Sell as Yourself: Making Authenticity a Practice

This blog originally apeard on LinkedIn

Key takeaways from my LinkedIn Live conversation with Lex Moschakis.

What is authenticity?

Let’s start by putting some shape around what authenticity actually means. After doing a lot of reading and research into this concept, authenticity is a sense of resonance when your outer expression is aligned with your inner sense of values and your sense of self.

Think about it this way…

In life, we make a lot of compromises. There are external compromises, like letting your friend or spouse decide where to go for dinner. And then there are internal compromises, which are a lot harder because they require us to go against our beliefs or the way we see ourselves or the world.

A lot of the time, the way that we show up in work and in life leads us to make those internal compromises.
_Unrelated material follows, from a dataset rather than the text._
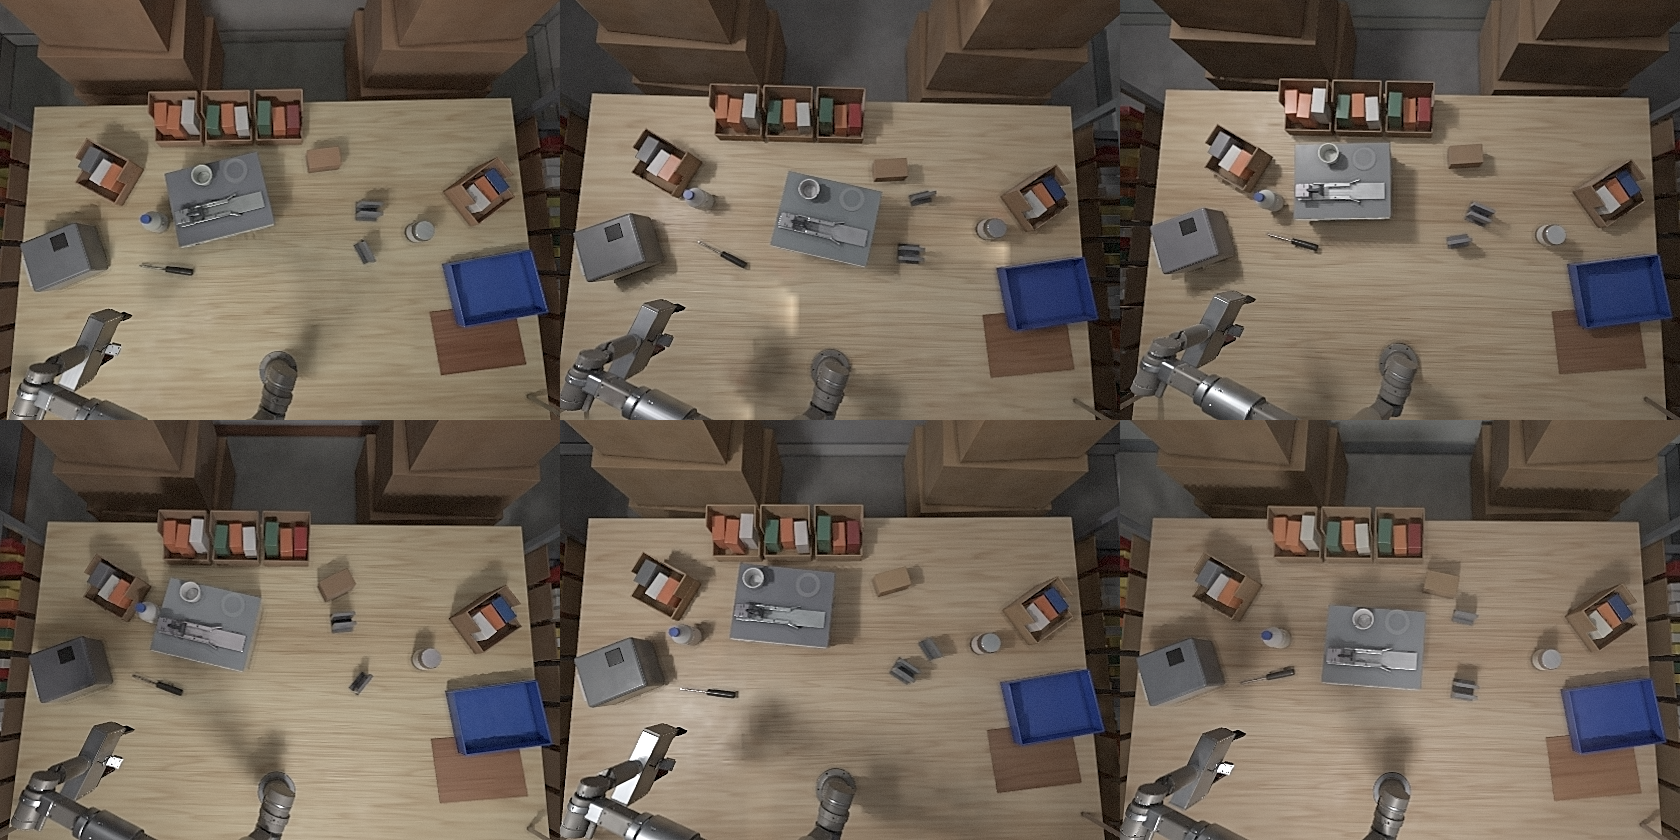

Over the course of our lives, this can lead to us waking up and saying, “Who am I? How did I get here?”

Authenticity is really about making sure that we make fewer internal compromises so that the internal and external versions of ourselves are as aligned as possible.

When we make internal compromises, it doesn’t feel good. It leads to questioning and self-doubt. We lose confidence and trust in ourselves, our ability, and our judgment. And, it’s exhausting!

What makes it difficult to be authentic?

Lack of clarity about what’s important.

One thing that makes it hard to practice authenticity is that people don’t possess self-awareness around what their values are. Having clarity and definition around our values allows us to know what is important and meaningful in our lives. Our values act as a kind of internal guidance.

The problem is, we’ve been so conditioned to look to external examples of what success is and how we should be in the world. Then, we model ourselves after someone else’s excellence.

And, we’re so busy that it’s difficult to find the time to stop and do the deep inner work to figure out what is important and meaningful to us.

This is not something where you can just set aside 30 minutes on a Sunday and ask “what are my values?” and they just magically pop into your mind.

As our self-awareness deepens through practicing authenticity, it becomes easier to unearth our true values as individuals over the course of our lives.

Our existing biases, beliefs & behavior patterns.

Another thing that makes practicing authenticity difficult is that we tend to take for granted the way that we already see the world, which is typically formed during our early development.

The beliefs and behaviors that we developed in childhood and adolescence that helped us survive — and probably helped us be “successful” (to a point) — don’t always necessarily serve us later in life.

From personal experience, I know how much time and effort it takes to simply get clarity on your values. Reflecting on and reassessing your beliefs and behaviors, and whether they reinforce or align with your core values, is quite another thing!

Alignment of your values, beliefs, and habits is achieved through a lifetime of practice.

There are times when it feels easy to make choices that are in alignment with your values and there are times when it feels confusing or difficult. This is when those internal compromises take place!

For sellers, when you’ve got quota closing in on you and you’ve got meetings all day long and you’re balancing the needs of your team, your customer, your manager…it’s really easy to fall back into “default mode” where your behaviors may not be in alignment with what really matters to you.

Lex shared how her pattern of people-pleasing helped her become successful…until it didn’t.

She wanted everyone to like her, including her customers. When she formed relationships from this place, it felt inauthentic and out of integrity with who she was (there’s that internal compromise!), which wasn’t sustainable.

A lot of sellers out there can understand how difficult it is to balance everything at once — including how you show up in the moment and respond to your customers. It’s a practice. It’s a choice at any given point in time.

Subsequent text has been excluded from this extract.